Distinct genetic profiles in colorectal tumors with or without the CpG island methylator phenotype

Abstract

Colorectal cancers (CRCs) are characterized by multiple genetic (mutations) and epigenetic (CpG island methylation) alterations, but it is not known whether these evolve independently through stochastic processes. We have recently described a novel pathway termed CpG island methylator phenotype (CIMP) in CRC, which is characterized by the simultaneous methylation of multiple CpG islands, including several known genes, such as p16, hMLH1, and THBS1. We have now studied mutations in K-RAS, p53, DPC4, and TGFbetaRII in a panel of colorectal tumors with or without CIMP. We find that CIMP defines two groups of tumors with significantly different genetic lesions: frequent K-RAS mutations were found in CIMP(+) CRCs (28/41, 68%) compared with CIMP(-) cases (14/47, 30%, P = 0.0005). By contrast, p53 mutations were found in 24% (10/41) of CIMP(+) CRCs vs. 60% (30/46) of CIMP(-) cases (P = 0.002). Both of these differences were independent of microsatellite instability. These interactions between CIMP, K-RAS mutations, and p53 mutations were preserved in colorectal adenomas, suggesting that they occur early in carcinogenesis. The distinct combinations of epigenetic and genetic alterations in each group suggest that activation of oncogenes and inactivation of tumor suppressor genes is related to the underlying mechanism of generating molecular diversity in cancer, rather than simply accumulate stochastically during cancer development.

Figure 1

Mutational analysis of K-RAS in colorectal tumors. Mutations were detected by mutant allele-specific amplification. (A). PCR reactions were first performed by using a primer mixture to detect six different mutations of K-RAS codon 12 (Upper). A second PCR reaction was then performed by using specific primers to detect the exact mutation in each case (Lower). For example, p30 was found to have a mutation by using the primer mix (Upper), and the mutation was determined to be a GGT to GAT change by using specific primers (Lower). P30, P31, P36, and P37, colorectal adenomas; H157, a human lung cancer cell line that has a mutation in codon 12 of K-RAS. “Normal” refers to normal colon (a negative control). (B) Frequencies of K-RAS mutations in colorectal tumors with or without CIMP. The frequencies of K-RAS mutations in each population were expressed as percentages. The number of tumors examined is shown at the bottom. The adenomas were divided into <1.5 cm and ≥1.5 cm.

Figure 2

Mutations of p53 and methylation of p16 in colorectal tumors. (A) Detection of p53 mutations by SSCP and direct sequencing. Aberrantly migrating SSCP bands (reflecting base pair changes) are indicated by arrows (left part of each panel). Shifted bands were excised from gels and were reamplified by using the same set of primers, and direct sequencing was performed by using automated sequencers (right part of each panel). Tumor 703 has a band shift in exon 8 caused by a mutation in codon 282 (CGG to CAG). Tumor 547 has a band shift in exon 7 caused by a mutation in codon 245 (GGC to AGC). Tumor 1290 has a band shift in exon 5 caused by a 10-bp duplication that creates a premature stop codon. N, normal tissue; T, colorectal cancer. (B) Frequencies of alterations of p53 and p16 in CRCs. Forty-one CRCs are divided into four categories based on the presence of alterations of p53 (p53+) and/or p16 (p16+). Alterations of p16 and p53 were inversely correlated (P = 0.0007, Fisher's Exact test). (C) Summary of alterations of p53 and p16 in colorectal tumors with or without CIMP. The frequencies of alterations in p53 and p16 in cancers and adenomas are expressed as percentages. n, number of tumors analyzed.

Figure 3

Methylation analysis of multiple CpG islands in colorectal adenomas. (A) Methylation of multiple CpG islands detected by methylated CpG island amplification.

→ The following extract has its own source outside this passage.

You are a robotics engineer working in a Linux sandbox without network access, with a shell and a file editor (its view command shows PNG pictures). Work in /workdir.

Methylated CpG island amplification products from colon adenomas (P2–P48) were blotted on a nylon membrane and were hybridized with one of the MINT clones (indicated on the top), as well as a p16 probe. M2, MINT2; M1, MINT1; M12, MINT12; and M31, MINT31. Tumors P46, P47, and P48 showed methylation of multiple loci, indicating the presence of CIMP. Tumor P23 showed methylation of MINT31 only. (B) Methylation analysis of MINT2 by bisulfite-PCR. PCR products were digested with BstUI, which cleaves CGCG sequences that are retained after bisulfite treatment only when both cytosines are methylated. Methylated alleles are shown by arrows. Tumors P46, P47, and P48 are methylated at this locus. No methylated alleles were detected in PCR products from normal colon. RKO is a colon cancer cell line used as a positive control. (C) Methylation analysis of p16 in colorectal adenomas by MSP. U, unmethylated allele-specific primers; M, methylated allele-specific primers. Tumor P28 and P33 showed methylated alleles.